Particolarmente significativo che l’associazione abbia scelto di tenere gli eventi principali delle celebrazioni nel cuore di Lucca, essendo la sua storia iniziata in via Santa Giustina: “Un’iniziativa di grande valore sociale e umano: fare volontariato ha un grande valore etico, morale e sociale, aiutare chi ne ha bisogno è un aspetto significativo della nostra vita- ha dichiarato Francesco Franceschini, presidente del Real Collegio- Ho accettato subito quando mi è stato proposto di ospitare l’evento, per me avrebbe avuto la priorità su qualsiasi altra cosa. Quando sono diventato presidente, a questo ho pensato: ad aprire sempre di più le porte per ospitare tutti gli eventi possibile e far vivere un ambiente un po’ in disuso, soprattutto da parte dei giovani. Mi auguro che questa celebrazione vada benissimo, e che si possa mettere una pietra nel Real Collegio per arricchirlo ancor di più, soprattutto per quanto riguarda la cura dei soggetti più fragili”.
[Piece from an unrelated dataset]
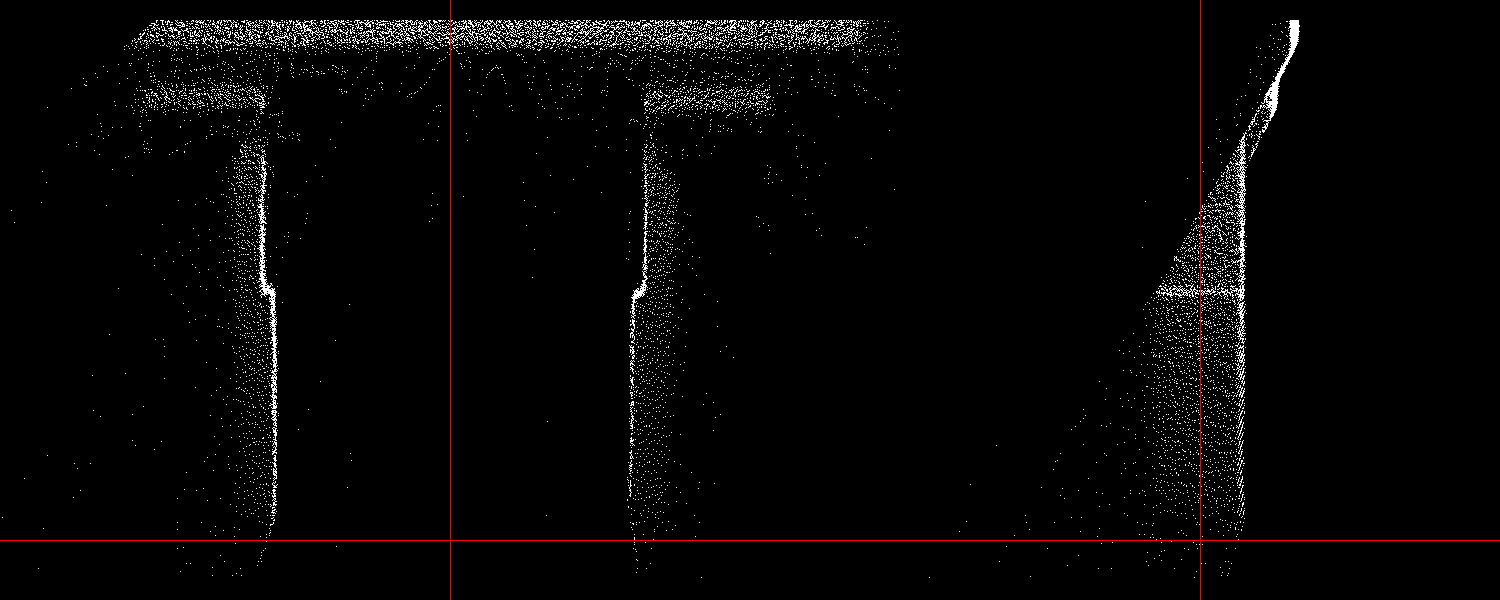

Il vero fondatore del gruppo è stato il vescovo Agresti, che tre giorni prima di ordinarmi prete mi comunicò di aver pensato a una missione speciale per me: realizzare una comunità per giovani con problemi di droga- ha ricordato don Bruno Frediani, primo presidente dell’associazione- Di per sé non c’era una regola, una struttura: di giorno in giorno discutevamo le situazioni generali della comunità e dei singoli ospiti, e monsignor Agresti ci visitava ogni mercoledì, partecipando alle riunioni e parlando con i ragazzi. Allora a Lucca cominciarono a nascere diverse realtà di accoglienza, e ci fu un notevole sviluppo per quando riguarda la cura del disagio; alcuni nostri volontari cominciarono a promuovere il progetto giovani, e ad Arliano nacquero laboratori professionali che formavano falegnami, idraulici, muratori ed elettricisti”.

Nelle nostre strutture accogliamo ogni anno oltre 400 ospiti, abbiamo un centro per adolescenti a Camaiore che ha la lista d’attesa: questo fa capire quanto sia pressante il problema del disagio giovanile. Abbiamo circa 180 soci e 50 volontari, e tanti tirocinanti- ha concluso Ridolfi- Accogliamo chiunque voglia passare del tempo in comunità per fare una qualsiasi esperienza: scuole, parrocchie, scout, pellegrini che passano sulla via Francigena. Don Bruno mi ha impresso l’idea che la comunità è una parentesi nella vita di una persona: questo mi affascina tantissimo. Questo è il senso profondo di quello che facciamo: mettere al centro la persona”.